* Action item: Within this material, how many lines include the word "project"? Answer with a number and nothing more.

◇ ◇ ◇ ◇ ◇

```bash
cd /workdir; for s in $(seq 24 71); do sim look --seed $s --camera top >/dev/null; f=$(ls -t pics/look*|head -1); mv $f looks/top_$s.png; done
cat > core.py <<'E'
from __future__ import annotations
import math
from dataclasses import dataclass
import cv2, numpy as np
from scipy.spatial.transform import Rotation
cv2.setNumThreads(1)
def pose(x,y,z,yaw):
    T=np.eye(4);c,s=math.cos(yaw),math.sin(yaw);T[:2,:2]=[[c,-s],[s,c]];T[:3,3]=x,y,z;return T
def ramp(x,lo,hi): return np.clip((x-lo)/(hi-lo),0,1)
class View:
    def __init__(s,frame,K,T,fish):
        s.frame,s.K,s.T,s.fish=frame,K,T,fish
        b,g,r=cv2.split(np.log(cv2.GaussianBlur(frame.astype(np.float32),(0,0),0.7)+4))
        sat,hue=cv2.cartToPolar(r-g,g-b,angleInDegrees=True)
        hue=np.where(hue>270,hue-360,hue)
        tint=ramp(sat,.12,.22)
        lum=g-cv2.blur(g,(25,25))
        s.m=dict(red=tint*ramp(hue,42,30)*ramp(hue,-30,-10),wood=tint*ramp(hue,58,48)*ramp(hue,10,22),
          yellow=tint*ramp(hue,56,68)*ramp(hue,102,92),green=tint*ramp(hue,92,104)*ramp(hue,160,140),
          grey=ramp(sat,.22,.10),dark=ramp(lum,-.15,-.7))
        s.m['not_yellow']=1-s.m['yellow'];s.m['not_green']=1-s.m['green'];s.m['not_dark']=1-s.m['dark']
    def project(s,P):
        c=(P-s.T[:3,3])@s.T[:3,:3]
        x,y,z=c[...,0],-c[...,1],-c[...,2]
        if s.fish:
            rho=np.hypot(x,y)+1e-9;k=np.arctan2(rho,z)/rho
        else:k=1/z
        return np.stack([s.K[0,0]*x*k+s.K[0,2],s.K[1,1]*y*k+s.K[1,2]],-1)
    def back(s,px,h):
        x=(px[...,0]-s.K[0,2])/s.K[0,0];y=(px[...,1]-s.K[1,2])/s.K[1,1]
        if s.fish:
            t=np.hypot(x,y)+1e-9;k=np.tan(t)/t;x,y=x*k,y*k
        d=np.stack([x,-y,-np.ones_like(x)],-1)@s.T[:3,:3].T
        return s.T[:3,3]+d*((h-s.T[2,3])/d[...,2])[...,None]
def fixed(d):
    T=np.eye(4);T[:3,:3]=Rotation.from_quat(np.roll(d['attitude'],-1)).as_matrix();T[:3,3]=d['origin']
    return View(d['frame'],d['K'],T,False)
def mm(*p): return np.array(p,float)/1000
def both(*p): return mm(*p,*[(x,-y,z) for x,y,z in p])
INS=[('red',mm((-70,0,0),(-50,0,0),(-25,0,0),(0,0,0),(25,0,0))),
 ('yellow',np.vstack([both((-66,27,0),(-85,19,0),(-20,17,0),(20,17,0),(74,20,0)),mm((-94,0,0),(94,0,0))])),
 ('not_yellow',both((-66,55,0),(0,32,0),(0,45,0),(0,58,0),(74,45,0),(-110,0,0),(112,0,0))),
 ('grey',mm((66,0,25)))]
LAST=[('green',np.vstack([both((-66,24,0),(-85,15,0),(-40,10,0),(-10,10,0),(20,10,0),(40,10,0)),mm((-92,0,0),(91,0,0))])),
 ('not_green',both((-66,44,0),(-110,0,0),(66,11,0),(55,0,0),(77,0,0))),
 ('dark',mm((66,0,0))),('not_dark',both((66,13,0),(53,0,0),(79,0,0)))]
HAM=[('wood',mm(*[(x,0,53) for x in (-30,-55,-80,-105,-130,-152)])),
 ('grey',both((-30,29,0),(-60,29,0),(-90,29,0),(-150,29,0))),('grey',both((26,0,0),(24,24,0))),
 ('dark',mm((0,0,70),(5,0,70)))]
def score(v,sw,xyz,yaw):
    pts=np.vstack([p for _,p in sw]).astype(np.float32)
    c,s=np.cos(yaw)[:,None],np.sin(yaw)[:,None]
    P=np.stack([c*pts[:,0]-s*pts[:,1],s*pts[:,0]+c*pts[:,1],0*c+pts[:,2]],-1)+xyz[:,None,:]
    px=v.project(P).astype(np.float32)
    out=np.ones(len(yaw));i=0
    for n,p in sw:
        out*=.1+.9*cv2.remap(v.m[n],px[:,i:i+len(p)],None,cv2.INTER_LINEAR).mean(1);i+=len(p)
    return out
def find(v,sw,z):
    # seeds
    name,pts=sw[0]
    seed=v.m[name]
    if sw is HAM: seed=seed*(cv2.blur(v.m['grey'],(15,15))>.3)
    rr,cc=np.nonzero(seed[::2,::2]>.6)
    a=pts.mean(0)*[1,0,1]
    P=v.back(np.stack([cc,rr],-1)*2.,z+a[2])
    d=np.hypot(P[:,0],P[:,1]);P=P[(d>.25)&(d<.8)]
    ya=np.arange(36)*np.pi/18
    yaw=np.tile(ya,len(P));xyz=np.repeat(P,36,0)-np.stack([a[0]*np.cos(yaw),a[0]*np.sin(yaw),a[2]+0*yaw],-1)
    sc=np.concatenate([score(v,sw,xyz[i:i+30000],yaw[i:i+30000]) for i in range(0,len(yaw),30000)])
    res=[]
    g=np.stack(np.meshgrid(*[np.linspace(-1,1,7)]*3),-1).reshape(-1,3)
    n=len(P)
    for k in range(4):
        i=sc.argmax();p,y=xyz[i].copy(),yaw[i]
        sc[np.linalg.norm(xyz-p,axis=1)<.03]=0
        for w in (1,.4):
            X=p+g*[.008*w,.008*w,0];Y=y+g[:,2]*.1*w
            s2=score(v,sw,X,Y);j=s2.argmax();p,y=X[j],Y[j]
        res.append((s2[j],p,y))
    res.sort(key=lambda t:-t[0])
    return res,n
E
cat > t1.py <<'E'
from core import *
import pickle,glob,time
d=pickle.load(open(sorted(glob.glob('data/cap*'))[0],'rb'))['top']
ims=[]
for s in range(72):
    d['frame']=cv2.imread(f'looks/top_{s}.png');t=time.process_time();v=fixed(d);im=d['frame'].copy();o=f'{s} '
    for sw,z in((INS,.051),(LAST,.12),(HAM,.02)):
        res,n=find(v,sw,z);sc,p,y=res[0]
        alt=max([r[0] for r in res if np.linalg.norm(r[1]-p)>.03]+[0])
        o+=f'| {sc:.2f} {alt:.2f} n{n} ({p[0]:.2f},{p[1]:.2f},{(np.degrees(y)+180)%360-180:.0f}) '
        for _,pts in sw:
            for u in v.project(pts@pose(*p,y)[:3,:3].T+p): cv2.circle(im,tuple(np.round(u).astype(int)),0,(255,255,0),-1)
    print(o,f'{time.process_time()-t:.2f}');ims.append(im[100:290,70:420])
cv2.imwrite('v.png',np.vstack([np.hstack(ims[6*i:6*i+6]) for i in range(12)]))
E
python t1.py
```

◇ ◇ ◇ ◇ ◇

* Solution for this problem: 3